CRISPR Cas9, in fact, can be programmed to recognize a specific stretch of DNA previously chosen. Once the cut in the double helix has been made, the cell intervenes and builds again the DNA strand (as our human body does in case of a wound), rejoining the two helices or inserting another piece of DNA. Now imagine that the section we have just cut contains, for example, a mutation that encodes cystic fibrosis, removing this strand we could actually delete the mutation.

CRISPR has already been exploited to change DNA in the cells of mice and monkeys, while in China and the USA scientists have shown that CRISPR can also be used to change genes in human embryos. Some Philadelphia researchers have also demonstrated that it’s possible to use it to remove the DNA of an integrated HIV virus from infected human cells.

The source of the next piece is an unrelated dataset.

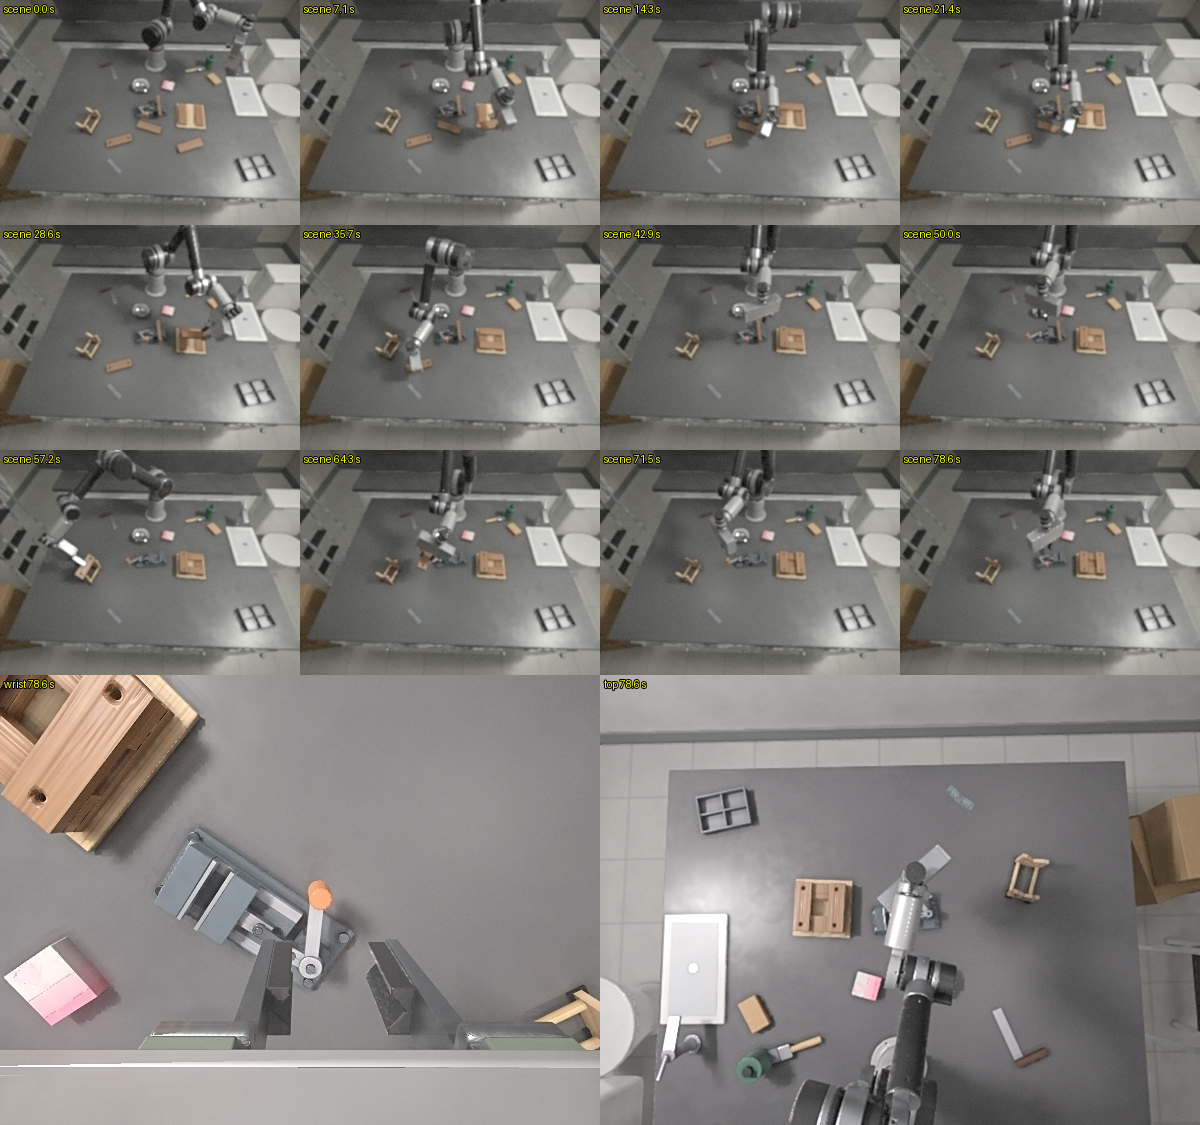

The possibility to use CRISPR to modify the human genome implies the necessity to think about some ethical issues: this technology, in fact, can be used not only for adults suffering from diseases but also for human embryos, to “enhance” any human being.

The same researchers are struggling on its utilization: some of them say that many humans have antibodies ready to battle CRISPR-Cas9, so they result immune to this gene therapy, other scientists, however, think that, thanks to CRISPR-Cas9, in the coming years we will be able to cure mortal diseases.

What is certain is that we are facing with a discovery that faces all mankind in front of a big reflection. Will we use CRISPR Cas9 to cure diseases or will we become human designers?